May 7 around 1:30pm. Resubmitting this, never showed up in portfolio.

Query 13 Differential Equations*********************************************

Question: Find the largest interval on which the equation

y '' + y ' + 3 t y = tan(t)

has a solution, with the initial conditions y(pi) = 1 and y ' (pi) = -1.

YYYYYYYYYYYYYYYYYYYYYYYYYYYYYYYYYYYYYYYYYYY

Your solution:

y '' + y ' + 3 t y = tan(t)

(t0) = pi

There are no “restrictions” on this one, bc there is no denominators or square roots.

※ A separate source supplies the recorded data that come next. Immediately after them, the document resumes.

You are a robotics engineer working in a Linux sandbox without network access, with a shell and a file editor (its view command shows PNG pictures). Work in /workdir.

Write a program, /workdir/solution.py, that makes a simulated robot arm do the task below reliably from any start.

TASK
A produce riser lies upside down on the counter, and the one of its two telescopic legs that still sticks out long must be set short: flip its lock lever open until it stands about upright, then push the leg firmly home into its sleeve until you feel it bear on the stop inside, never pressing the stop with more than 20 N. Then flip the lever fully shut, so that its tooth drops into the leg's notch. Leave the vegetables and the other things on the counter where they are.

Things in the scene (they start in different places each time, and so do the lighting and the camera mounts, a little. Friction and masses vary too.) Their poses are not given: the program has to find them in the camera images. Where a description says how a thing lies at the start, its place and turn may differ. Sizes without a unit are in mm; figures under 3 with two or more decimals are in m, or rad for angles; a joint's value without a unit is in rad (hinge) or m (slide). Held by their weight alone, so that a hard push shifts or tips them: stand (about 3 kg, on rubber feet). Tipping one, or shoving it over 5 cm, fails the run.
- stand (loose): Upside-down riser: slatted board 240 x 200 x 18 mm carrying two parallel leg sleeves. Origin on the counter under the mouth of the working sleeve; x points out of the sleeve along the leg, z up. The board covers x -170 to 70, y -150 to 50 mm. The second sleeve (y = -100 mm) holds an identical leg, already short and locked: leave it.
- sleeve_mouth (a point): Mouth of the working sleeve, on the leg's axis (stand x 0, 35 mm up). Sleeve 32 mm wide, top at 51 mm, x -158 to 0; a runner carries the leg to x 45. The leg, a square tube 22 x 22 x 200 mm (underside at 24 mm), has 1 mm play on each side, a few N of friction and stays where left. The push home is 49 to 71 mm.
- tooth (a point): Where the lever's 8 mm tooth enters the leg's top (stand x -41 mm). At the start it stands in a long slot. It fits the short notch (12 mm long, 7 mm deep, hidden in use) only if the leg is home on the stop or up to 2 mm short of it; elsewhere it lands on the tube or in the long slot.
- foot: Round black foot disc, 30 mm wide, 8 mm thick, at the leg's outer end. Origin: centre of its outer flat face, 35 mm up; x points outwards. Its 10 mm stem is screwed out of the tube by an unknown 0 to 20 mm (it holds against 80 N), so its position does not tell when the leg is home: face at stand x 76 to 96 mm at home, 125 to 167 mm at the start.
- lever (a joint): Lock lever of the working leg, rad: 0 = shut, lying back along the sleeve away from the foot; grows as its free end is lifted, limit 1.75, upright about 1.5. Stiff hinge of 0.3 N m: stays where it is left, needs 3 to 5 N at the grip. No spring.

Theorem 4.1 says to let p(t), q(t), and g(t) be continuous functions on the interval (a,b) and let t0 be in (a,b), then the initial problem has a unique solution defined on the entire interval (a,b).

So, y0 = 1 and y0’ = (-1)

p(t) = 1

q(t) = 3t

g(t) = tan(t)

t-interval: (-inf, inf)

@& tan(t) is undefined for t = -3 pi / 2, - pi / 2, pi / 2, 3 pi / 2, ... .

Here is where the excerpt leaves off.